The retinal and optic disc vessel density was defined as the proportion of vessel area with blood flow over the total area measured, respectively. The superficial retinal network (s-RVD) included vessels from 3 mm below the internal limiting membrane to 15 mm below the inner plexiform layer; the retinal deep capillary network (d-RVD) included vessels between 15 mm and 70 mm below the inner plexiform layer.
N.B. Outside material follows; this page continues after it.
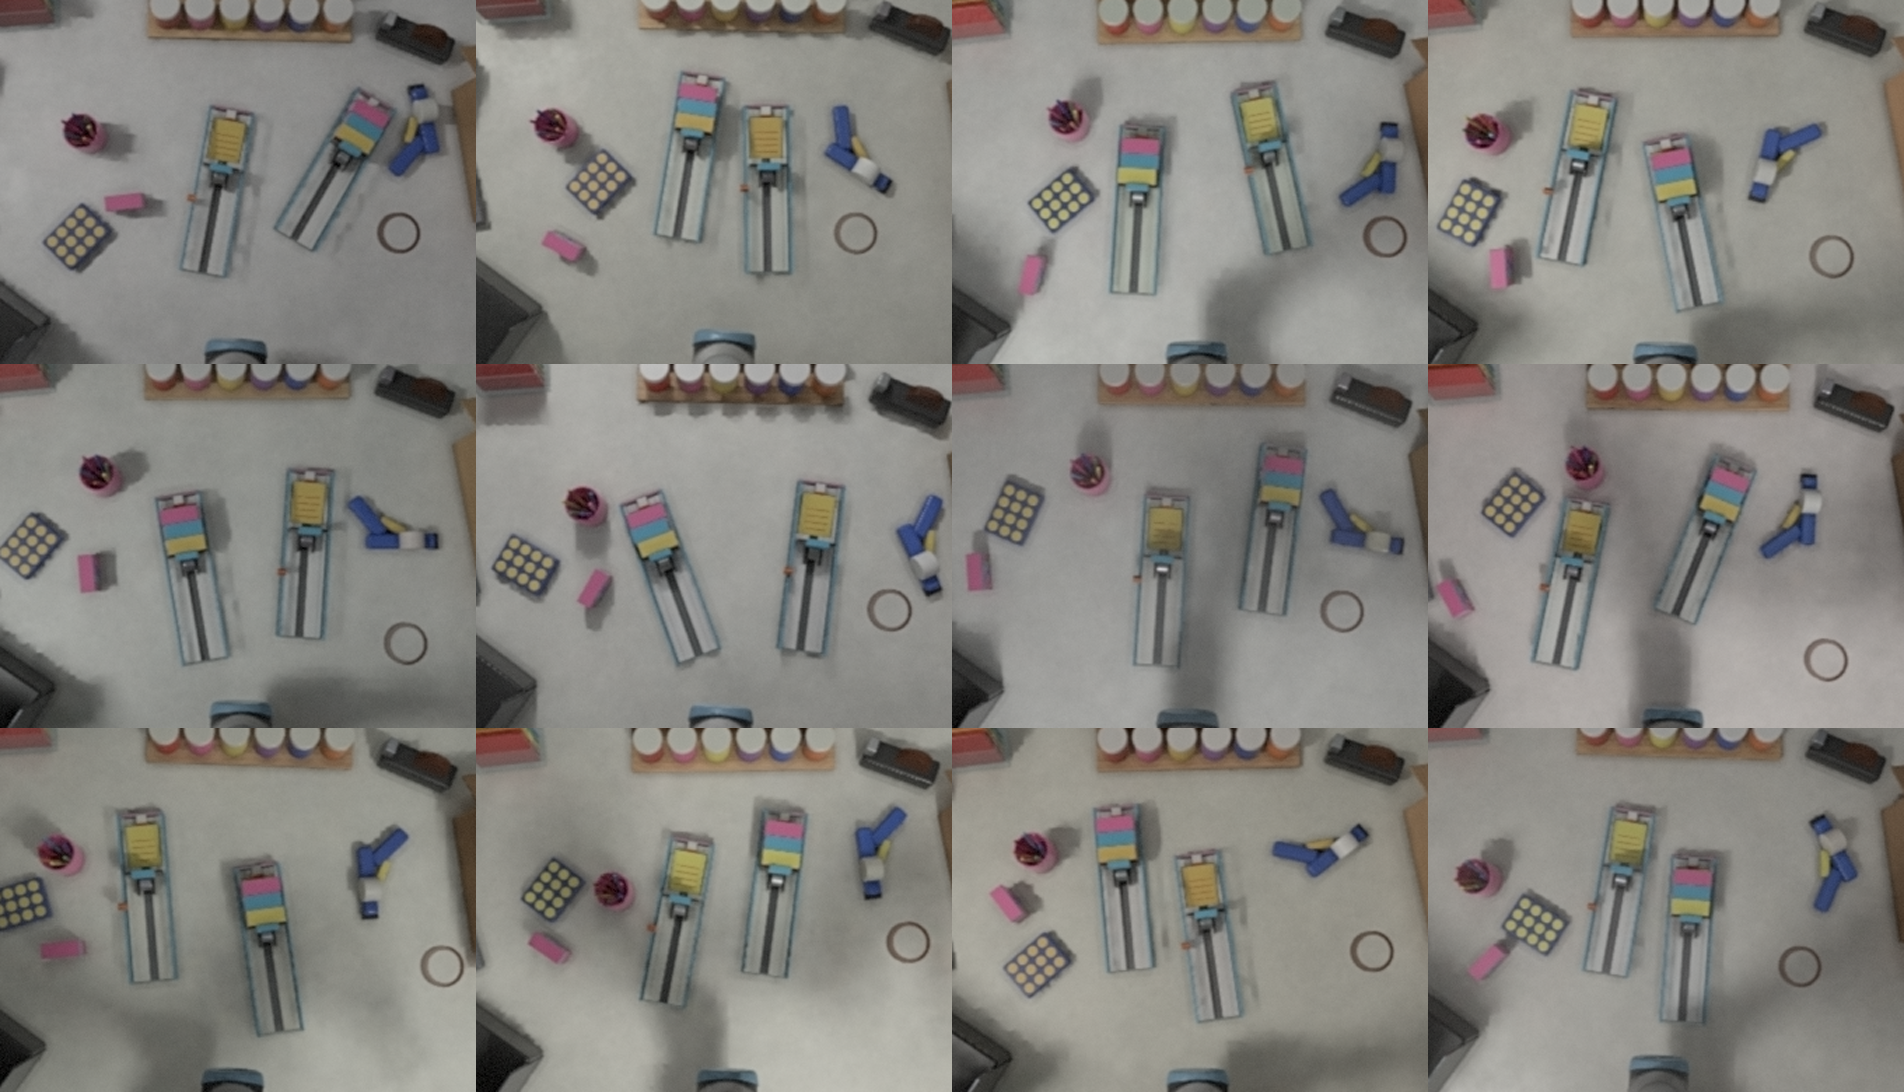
Indicators of retinal and optic disc RVD were measured at three time-points around CPT acquisition. (Fig. 8A–C).

Figure 8
figure 8

(AC) The OCTA images of the macular (6 × 6 mm) and optic disc (4.5 × 4.5 mm) vascular networks. (A) The retinal superficial network labeled from 3 mm below the internal limiting membrane to 15 mm below the inner plexiform layer (from red line to green line); (B) The retinal deep capillary network marked from 15 mm to 70 mm below the inner plexiform layer. (from green line to red line); (C) The Angio disc angiography was performed to generate images (4.5 mm × 4.5 mm) with the optic disc at the center. Optic disc vessel density within the RNFL was measured from internal limiting membrane (ILM) to RNFL posterior boundary (from red line to green line). OCTA: Optic Coherence Tomography Angiography; RNFL: Retinal nerve fiber layer.

Full size image

Measurement of heart rate variability (HRV)
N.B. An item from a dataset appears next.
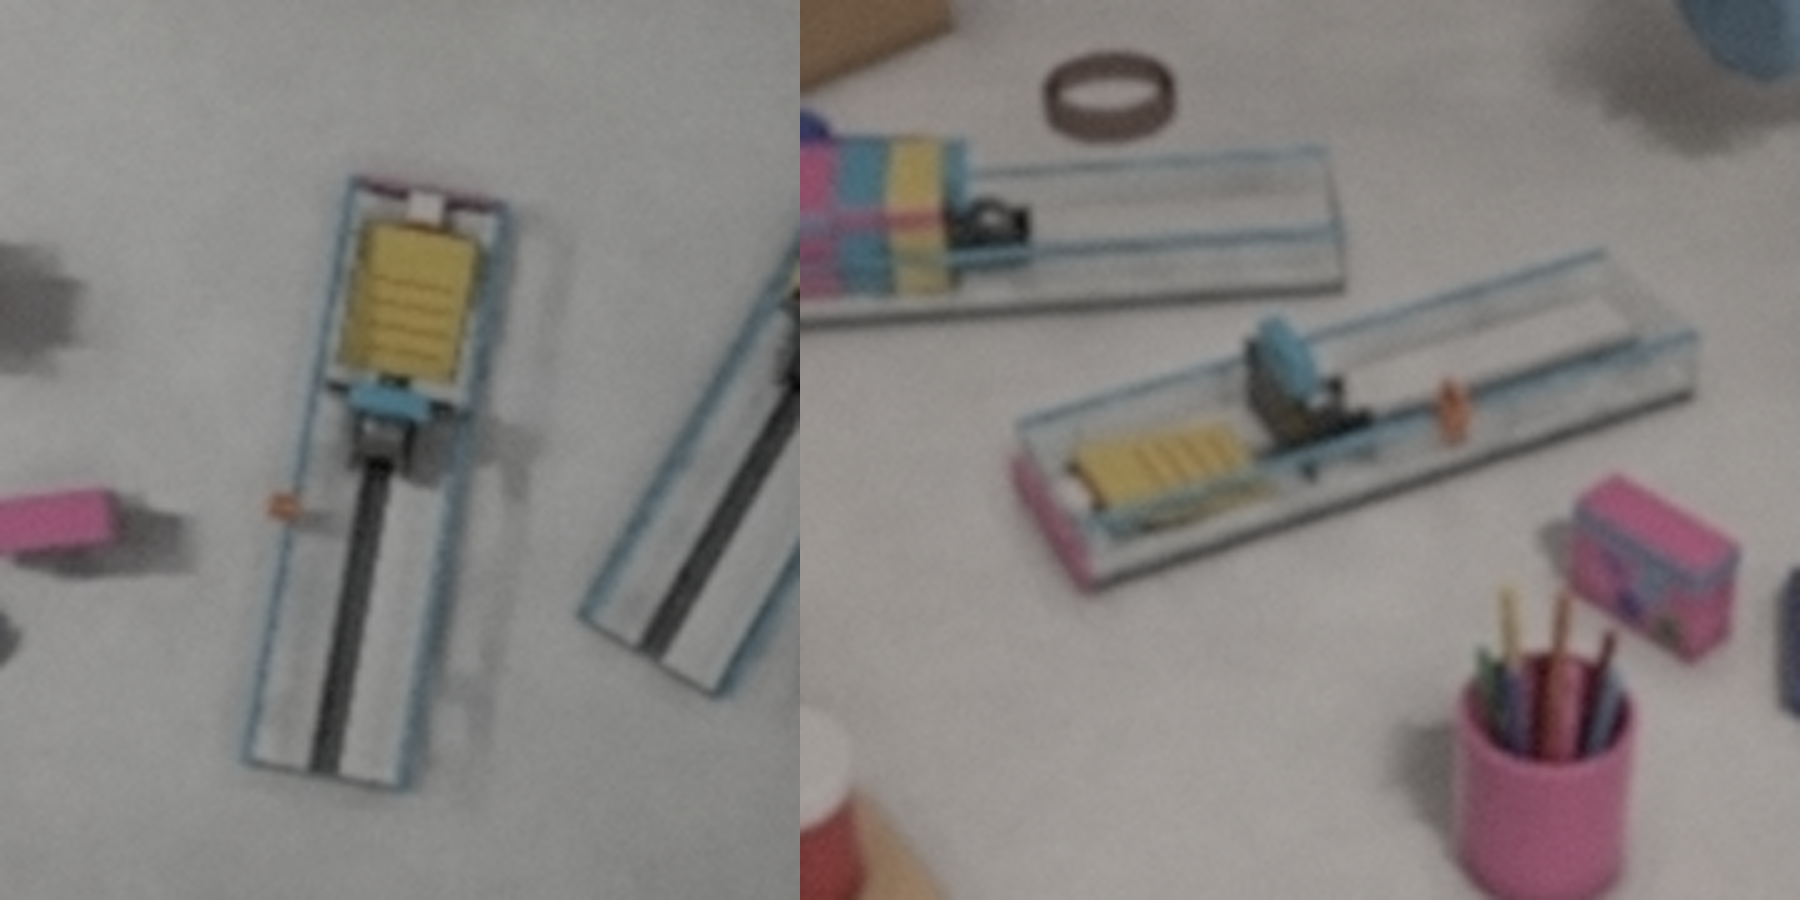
After a 5-min resting period, subjects received the 3-leads ECG recording in the sitting position for 1 min. After the 1 min cold stimulation, the same ECG process was repeated. The R-R peak was extracted and analyzed by the Kubios HRV Premium software (version 2.2; University of Eastern Finland). The index of Low frequency divides high frequency (LF/HF index) was calculated.

All measurements were taken by two observers blinded. Cases of a discrepancy of >15% were resolved by consulting the senior-most author. All data were recorded and stored for later statistical analyses.

Statistical analyses

All statistical analyses were performed using SPSS software (Version 16.0, SPSS Inc., Chicago, IL, USA). The data are presented as mean values (Means ± SDs). One-way repeated-measures ANOVA was used to compare differences in nasal and temporal SCAR (SCAR-n; SCAR-t), as well as IOP, TMTH, LF/HF, pupil diameter (PD), MOPP, HR, RVD and ODVD at three different time-periods. The paired-sample T test was used to compare the parameters at two different time points in the control group. The linear regression analyses were adopted to examine the relationship between the variations of SCAR-m (the mean value of SCAR-n and SCAR-t) and the change of IOP, the change of PD and the change of LF/HF from T0 to T2 (ΔSCAR-m, ΔIOP, ΔPD and ΔLF/HF). All tests were two-tailed. Statistical significance was defined as a P-value < 0.05.